Stamp duty surcharge should be considered when buying a second home for your own use or as a buy-to-let investment. In either case, since April 1, 2016, a stamp duty surcharge of three percent has been levied on second homes.
Stamp duty (stamp duty land tax or SDLT) – is a tax paid by homebuyers when they purchase property or land. For more details about the current SDLT rates see here: https://www.gov.uk/stamp-duty-land-tax/residential-property-rates
Second homes are homes other than the main residence whether they are let or not. It does not matter if the main residence is overseas because a second home in the UK will still be subject to the stamp duty surcharge. However, a buy-to-let property will not attract the higher rate if the main residence is rented, not owned.
The most common situations that need clarification:
- Homebuyers helping a family member to purchase a property will still be treated as second home owners liable for the surcharge.
- Anyone who have bought a new home, but not yet sold the old home, thus owning 2 homes, must pay the three percent surcharge. But, if the old home is sold within three years, the three percent is refunded.

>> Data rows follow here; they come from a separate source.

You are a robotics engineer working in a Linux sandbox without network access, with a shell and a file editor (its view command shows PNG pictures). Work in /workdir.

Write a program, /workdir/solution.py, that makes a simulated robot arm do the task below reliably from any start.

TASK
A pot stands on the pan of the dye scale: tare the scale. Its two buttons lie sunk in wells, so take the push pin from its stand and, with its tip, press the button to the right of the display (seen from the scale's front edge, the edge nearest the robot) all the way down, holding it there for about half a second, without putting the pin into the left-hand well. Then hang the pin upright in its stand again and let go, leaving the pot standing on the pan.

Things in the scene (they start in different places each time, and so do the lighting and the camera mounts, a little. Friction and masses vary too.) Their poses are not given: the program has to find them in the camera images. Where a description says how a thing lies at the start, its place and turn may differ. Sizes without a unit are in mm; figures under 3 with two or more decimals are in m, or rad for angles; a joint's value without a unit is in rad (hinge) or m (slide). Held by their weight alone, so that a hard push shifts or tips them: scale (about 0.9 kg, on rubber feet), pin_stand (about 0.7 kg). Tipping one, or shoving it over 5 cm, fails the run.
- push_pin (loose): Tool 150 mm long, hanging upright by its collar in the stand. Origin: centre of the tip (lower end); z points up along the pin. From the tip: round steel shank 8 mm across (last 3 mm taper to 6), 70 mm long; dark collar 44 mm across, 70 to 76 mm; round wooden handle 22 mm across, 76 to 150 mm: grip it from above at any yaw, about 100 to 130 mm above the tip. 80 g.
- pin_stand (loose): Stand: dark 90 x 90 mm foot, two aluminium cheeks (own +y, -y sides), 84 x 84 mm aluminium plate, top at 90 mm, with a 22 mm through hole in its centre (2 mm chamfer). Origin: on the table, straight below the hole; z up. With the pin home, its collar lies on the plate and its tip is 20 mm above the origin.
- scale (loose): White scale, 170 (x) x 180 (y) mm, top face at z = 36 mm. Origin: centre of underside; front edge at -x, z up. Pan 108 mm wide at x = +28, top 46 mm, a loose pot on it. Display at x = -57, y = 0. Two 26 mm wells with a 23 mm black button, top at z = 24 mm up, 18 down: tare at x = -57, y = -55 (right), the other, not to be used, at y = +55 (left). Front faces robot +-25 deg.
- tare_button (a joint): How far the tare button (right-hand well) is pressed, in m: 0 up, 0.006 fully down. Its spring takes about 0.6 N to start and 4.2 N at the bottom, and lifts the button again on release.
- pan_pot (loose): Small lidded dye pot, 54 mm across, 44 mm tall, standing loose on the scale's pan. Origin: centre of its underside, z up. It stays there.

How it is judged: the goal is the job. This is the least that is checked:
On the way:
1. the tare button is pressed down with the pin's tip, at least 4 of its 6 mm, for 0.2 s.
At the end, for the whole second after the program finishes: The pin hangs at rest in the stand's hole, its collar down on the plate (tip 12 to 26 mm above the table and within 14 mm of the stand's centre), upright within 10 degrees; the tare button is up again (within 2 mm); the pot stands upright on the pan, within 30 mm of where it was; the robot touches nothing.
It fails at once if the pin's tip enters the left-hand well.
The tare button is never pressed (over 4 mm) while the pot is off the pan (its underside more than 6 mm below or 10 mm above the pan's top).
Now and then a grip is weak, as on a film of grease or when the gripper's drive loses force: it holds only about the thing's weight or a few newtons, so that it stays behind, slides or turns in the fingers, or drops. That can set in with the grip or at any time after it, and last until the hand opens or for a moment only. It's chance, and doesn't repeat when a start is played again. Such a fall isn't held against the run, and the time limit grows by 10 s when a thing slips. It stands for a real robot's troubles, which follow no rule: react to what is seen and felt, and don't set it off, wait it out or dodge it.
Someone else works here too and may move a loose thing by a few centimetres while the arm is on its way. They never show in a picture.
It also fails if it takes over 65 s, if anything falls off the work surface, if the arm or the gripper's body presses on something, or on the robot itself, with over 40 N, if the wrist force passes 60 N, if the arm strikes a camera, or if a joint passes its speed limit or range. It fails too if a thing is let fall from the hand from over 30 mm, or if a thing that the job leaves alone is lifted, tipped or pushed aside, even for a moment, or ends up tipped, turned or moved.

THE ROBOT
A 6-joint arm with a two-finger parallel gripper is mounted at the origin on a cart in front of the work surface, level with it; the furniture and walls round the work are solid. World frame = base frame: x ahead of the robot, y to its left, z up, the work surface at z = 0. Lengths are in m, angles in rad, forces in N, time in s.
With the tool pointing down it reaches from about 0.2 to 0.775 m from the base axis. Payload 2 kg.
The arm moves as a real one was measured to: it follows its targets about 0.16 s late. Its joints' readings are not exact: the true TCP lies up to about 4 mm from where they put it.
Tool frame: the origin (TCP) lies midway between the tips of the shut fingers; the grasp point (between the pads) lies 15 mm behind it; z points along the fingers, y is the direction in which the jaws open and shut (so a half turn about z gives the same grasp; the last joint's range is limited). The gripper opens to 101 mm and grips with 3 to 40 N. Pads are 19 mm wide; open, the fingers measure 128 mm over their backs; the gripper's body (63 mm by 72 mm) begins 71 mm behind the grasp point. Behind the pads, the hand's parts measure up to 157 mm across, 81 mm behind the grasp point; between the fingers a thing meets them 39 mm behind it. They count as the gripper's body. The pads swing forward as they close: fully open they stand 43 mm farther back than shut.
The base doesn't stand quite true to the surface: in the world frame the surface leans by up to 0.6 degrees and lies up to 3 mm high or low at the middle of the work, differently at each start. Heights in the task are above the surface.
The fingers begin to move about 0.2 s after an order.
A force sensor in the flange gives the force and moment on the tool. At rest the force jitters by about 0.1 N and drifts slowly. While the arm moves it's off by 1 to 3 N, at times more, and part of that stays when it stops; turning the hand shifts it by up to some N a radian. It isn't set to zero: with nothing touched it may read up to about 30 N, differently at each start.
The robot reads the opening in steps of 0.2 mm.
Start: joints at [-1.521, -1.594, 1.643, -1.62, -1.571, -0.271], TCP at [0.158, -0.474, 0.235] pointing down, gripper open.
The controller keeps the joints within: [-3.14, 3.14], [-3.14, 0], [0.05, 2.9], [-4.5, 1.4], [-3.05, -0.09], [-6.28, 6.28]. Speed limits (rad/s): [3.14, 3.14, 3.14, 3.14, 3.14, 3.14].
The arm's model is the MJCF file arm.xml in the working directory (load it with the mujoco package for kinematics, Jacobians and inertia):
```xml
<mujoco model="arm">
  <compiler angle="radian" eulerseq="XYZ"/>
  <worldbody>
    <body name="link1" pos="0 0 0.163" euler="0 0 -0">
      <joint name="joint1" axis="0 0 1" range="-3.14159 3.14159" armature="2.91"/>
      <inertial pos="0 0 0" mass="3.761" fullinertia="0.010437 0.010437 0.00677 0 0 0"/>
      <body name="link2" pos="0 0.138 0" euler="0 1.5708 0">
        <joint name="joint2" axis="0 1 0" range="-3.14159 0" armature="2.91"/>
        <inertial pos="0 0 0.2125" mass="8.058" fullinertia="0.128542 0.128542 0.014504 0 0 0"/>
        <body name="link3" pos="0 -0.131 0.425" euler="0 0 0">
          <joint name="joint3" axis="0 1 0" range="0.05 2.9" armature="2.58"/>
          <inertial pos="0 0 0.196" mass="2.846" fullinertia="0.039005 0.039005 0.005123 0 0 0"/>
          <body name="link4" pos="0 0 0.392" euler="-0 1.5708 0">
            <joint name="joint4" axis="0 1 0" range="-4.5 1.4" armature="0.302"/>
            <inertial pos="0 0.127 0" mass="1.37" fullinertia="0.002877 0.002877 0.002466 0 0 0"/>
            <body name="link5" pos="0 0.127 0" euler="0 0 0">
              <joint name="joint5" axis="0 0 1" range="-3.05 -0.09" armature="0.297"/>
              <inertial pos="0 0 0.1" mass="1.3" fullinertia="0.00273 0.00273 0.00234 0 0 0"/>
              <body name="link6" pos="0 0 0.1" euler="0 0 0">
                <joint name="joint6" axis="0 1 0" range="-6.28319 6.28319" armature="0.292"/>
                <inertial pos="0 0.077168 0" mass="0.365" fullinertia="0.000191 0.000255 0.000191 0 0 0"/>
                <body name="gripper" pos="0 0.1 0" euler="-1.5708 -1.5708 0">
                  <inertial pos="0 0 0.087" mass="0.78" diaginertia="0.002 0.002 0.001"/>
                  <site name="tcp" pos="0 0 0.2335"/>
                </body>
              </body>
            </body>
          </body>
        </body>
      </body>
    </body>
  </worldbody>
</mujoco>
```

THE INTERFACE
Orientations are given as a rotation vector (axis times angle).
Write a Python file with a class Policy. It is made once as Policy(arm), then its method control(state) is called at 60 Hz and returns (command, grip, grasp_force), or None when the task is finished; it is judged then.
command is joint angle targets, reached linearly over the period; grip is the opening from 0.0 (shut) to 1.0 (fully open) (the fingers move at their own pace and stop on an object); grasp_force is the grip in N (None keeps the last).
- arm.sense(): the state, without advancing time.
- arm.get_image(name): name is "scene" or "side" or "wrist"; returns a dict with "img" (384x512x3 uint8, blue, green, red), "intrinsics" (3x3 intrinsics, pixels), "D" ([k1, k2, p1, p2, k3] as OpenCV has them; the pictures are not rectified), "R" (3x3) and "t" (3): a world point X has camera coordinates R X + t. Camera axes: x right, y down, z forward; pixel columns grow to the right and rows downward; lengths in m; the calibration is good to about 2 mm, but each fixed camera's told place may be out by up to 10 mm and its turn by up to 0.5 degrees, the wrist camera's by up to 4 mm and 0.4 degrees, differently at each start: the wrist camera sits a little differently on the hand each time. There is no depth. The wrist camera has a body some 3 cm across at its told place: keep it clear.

- Moving into a new home, and then letting out the old one does not exclude the three percent surcharge.
- The surcharge does not apply in a case of a couple separated but not divorced owning 2 properties between them. However, couples living together, although not married, will not be able to avoid the surcharge even if one home is one partner’s name and one in the other’s.
- The stamp duty surcharge doesn’t apply to purchases of caravans, mobile homes or houseboats.
- A reduced stamp duty is possible to obtain in certain cases i.e. a second home residential and commercial purposes. In any case, this is best clarified by an accountant or mortgage adviser.